Over the years, Alaric had worked with lots of professionals who feared letting go of their need for control. But he had also worked with a lot of individuals who had no control whatsoever. He thought then of his estranged father, a violent alcoholic who gave in to his worst impulses after Alaric’s mother abandoned the family for a new husband, and who had lost his sons to social services after a social worker sent Alaric and his younger brother into foster care.
Alaric had long ago let go of his resentment towards his father, who now had a new life, but he was happy not to have the old man in his life any more. But in the line of work Alaric had felt himself inexplicably drawn towards, he had encountered many people whose impulses had taken over them, just like for his father. At the end of the day, Alaric mused, humans were good at sinking into their comfort zones. Whether they abandoned or obsessed over control, every human gravitates towards what feels good for them.

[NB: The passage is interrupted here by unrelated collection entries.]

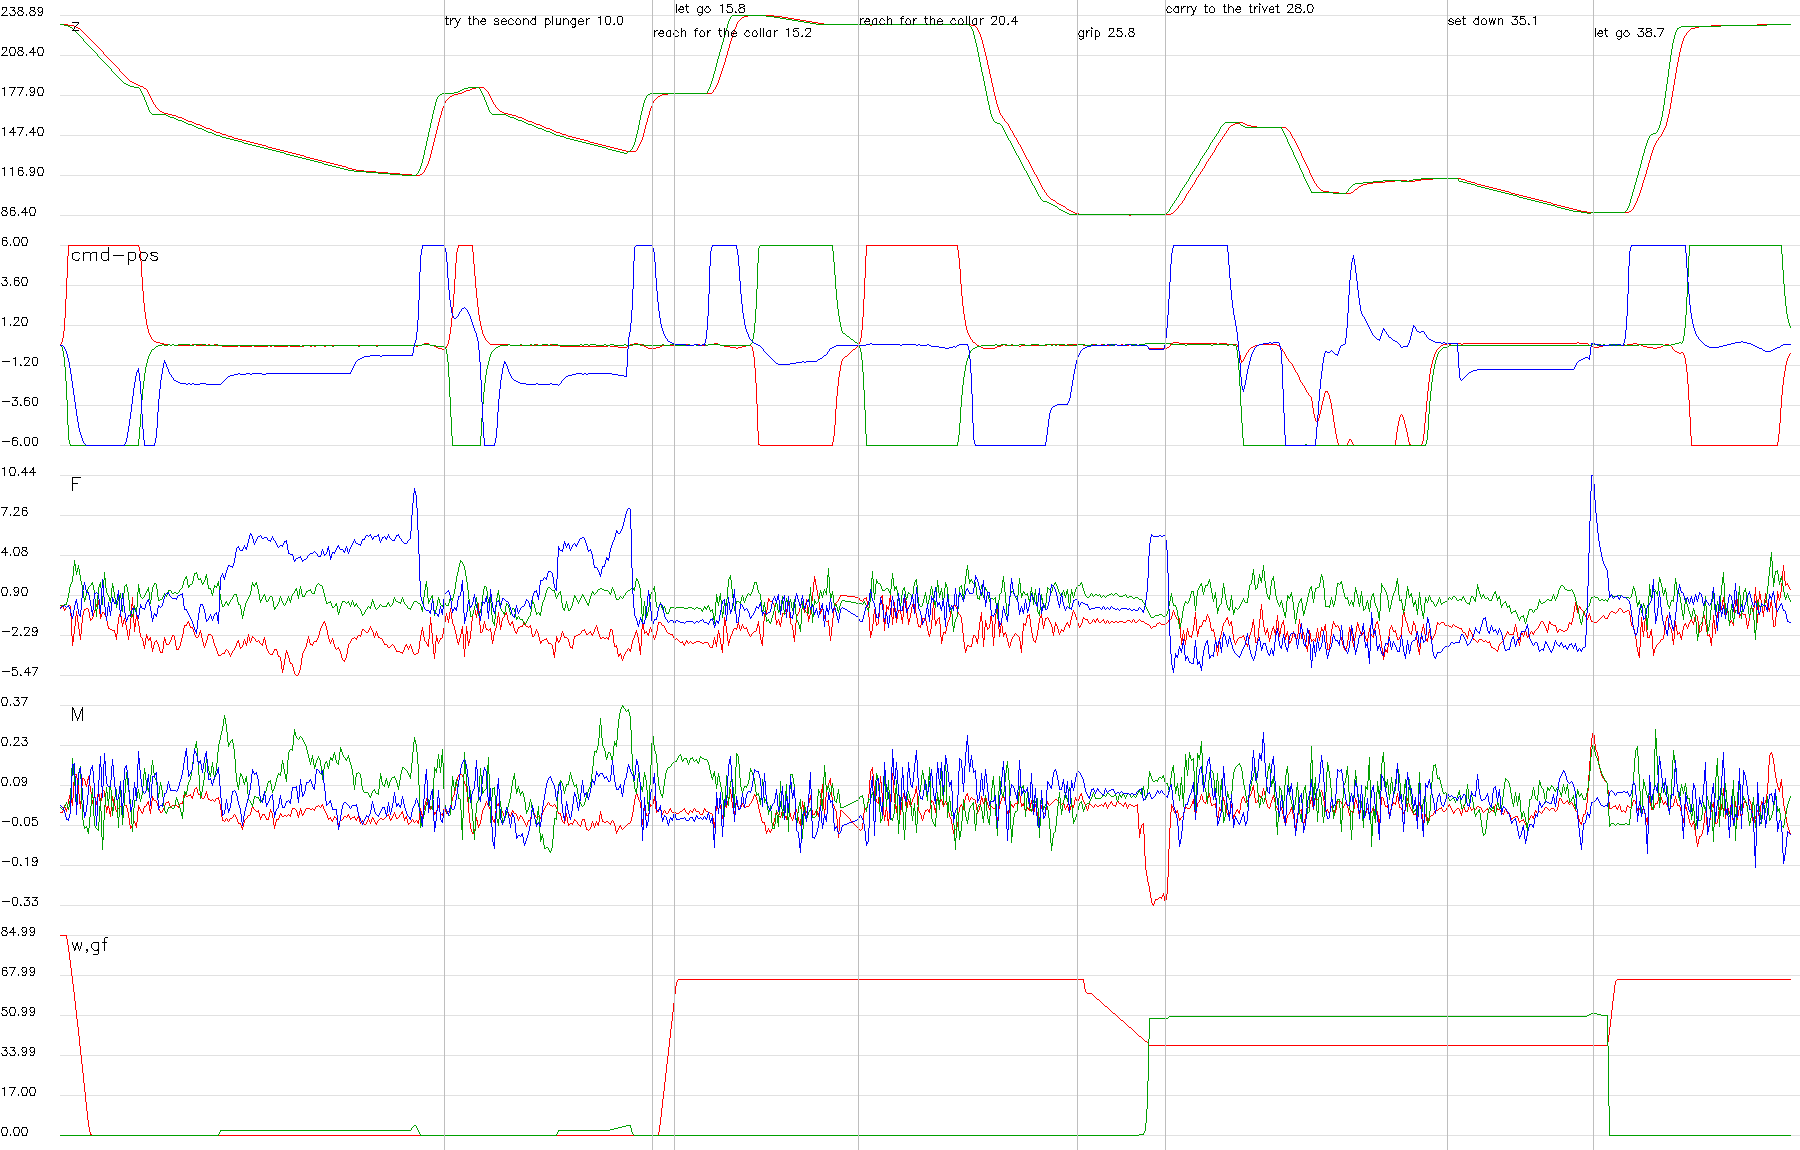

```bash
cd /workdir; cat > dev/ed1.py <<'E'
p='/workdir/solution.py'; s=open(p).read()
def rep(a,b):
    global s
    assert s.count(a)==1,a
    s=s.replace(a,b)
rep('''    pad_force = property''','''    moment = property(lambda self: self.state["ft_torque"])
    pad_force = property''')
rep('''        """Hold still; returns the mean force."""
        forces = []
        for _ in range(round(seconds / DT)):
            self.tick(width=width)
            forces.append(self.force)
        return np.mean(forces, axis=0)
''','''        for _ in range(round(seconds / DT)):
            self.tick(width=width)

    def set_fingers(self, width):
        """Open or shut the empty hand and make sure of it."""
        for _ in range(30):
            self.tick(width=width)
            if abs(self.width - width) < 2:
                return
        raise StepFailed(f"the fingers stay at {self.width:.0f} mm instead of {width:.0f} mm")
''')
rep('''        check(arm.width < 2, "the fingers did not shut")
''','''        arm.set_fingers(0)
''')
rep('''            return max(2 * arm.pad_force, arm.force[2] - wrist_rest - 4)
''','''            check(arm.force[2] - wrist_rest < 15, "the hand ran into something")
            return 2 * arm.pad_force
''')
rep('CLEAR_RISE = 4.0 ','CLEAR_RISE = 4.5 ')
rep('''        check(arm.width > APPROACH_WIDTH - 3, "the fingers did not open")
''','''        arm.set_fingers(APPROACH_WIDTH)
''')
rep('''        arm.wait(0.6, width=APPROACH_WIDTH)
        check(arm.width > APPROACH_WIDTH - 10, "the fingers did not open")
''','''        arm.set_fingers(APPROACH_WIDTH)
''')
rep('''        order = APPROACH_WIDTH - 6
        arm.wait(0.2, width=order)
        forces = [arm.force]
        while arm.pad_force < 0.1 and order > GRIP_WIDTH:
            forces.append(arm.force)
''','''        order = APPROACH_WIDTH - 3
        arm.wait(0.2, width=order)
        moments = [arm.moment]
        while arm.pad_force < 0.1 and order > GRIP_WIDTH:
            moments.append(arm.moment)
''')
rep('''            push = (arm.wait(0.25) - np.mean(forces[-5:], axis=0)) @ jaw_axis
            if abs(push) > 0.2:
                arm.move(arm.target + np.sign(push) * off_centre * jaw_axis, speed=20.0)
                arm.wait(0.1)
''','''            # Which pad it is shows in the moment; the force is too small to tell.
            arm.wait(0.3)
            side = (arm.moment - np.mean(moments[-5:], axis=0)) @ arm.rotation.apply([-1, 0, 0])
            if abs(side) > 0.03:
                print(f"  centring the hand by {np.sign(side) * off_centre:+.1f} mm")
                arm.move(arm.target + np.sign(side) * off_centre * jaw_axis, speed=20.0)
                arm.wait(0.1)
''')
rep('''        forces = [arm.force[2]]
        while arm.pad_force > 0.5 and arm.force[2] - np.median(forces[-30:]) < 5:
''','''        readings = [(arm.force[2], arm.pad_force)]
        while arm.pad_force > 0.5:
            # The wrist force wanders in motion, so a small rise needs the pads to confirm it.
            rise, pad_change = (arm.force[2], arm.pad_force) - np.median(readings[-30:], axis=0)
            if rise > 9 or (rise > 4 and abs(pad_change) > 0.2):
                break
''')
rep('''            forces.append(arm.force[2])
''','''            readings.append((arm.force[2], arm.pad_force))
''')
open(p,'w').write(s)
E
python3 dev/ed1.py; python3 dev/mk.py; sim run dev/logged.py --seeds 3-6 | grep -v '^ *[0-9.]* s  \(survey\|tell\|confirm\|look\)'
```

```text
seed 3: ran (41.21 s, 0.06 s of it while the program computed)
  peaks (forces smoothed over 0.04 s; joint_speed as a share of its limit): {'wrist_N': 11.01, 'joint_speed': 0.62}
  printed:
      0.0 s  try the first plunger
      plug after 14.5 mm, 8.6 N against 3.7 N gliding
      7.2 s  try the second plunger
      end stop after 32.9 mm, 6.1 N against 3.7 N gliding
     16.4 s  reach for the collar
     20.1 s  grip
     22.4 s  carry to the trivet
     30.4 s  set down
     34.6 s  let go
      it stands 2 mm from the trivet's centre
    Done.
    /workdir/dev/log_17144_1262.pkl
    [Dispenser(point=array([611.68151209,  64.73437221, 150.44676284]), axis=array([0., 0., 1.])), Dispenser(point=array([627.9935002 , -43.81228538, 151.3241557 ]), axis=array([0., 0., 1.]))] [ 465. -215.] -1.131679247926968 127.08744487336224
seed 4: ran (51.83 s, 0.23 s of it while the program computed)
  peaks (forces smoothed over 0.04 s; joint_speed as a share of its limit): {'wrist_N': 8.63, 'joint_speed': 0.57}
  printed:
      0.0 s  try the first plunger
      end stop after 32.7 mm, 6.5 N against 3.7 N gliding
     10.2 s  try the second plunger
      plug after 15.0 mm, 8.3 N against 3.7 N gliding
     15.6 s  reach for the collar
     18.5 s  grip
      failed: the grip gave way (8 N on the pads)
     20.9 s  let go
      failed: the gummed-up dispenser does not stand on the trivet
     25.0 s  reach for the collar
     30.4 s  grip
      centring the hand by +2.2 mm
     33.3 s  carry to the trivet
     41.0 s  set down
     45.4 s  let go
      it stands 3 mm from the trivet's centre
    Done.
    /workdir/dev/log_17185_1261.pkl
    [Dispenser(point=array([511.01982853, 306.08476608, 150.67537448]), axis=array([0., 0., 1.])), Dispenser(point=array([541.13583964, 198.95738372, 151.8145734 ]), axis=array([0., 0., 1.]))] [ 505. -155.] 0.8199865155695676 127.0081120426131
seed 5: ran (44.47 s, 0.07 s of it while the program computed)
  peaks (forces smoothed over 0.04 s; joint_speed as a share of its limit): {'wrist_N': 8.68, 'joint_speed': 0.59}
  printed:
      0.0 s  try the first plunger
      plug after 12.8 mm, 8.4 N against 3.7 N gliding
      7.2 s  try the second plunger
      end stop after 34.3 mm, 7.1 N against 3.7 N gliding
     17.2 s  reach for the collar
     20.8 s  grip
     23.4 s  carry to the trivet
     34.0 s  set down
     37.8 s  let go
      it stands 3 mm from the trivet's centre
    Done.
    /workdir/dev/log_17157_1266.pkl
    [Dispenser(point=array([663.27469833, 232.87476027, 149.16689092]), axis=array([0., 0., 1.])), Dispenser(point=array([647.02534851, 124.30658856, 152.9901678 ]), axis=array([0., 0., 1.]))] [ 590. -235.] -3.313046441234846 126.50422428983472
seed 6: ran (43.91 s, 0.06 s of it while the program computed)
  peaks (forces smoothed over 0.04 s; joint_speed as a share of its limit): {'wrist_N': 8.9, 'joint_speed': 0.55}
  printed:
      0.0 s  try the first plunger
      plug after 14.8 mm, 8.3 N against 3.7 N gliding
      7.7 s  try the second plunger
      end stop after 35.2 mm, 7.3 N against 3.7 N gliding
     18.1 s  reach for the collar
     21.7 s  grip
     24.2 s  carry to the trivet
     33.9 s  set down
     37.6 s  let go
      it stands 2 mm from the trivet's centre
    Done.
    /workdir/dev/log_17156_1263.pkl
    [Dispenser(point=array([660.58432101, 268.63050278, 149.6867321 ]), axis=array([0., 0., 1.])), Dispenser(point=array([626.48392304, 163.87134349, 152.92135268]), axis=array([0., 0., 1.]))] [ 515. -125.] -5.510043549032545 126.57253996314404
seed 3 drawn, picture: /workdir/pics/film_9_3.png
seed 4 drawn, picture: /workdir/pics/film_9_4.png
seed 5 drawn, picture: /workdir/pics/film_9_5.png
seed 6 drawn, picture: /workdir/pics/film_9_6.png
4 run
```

It is only through learning your unique combination of light and shadow and how best to set appropriate boundaries that humans who were victims of their own selves could learn to operate more in flow.
Alaric thought then of his next client for the day, who also happened to be his longest term client. Tim had been raised in a wealthy household and had once been used to getting whatever he wanted, whenever he wanted it. For his family, financial restraint wasn’t a particularly high priority when it seemed they had more money to spend than they knew what to do with. But it all changed for Tim one summer when he was back home from university for the holidays and had decided to come out to his family by bringing his partner home, leading to unexpectedly disastrous consequences.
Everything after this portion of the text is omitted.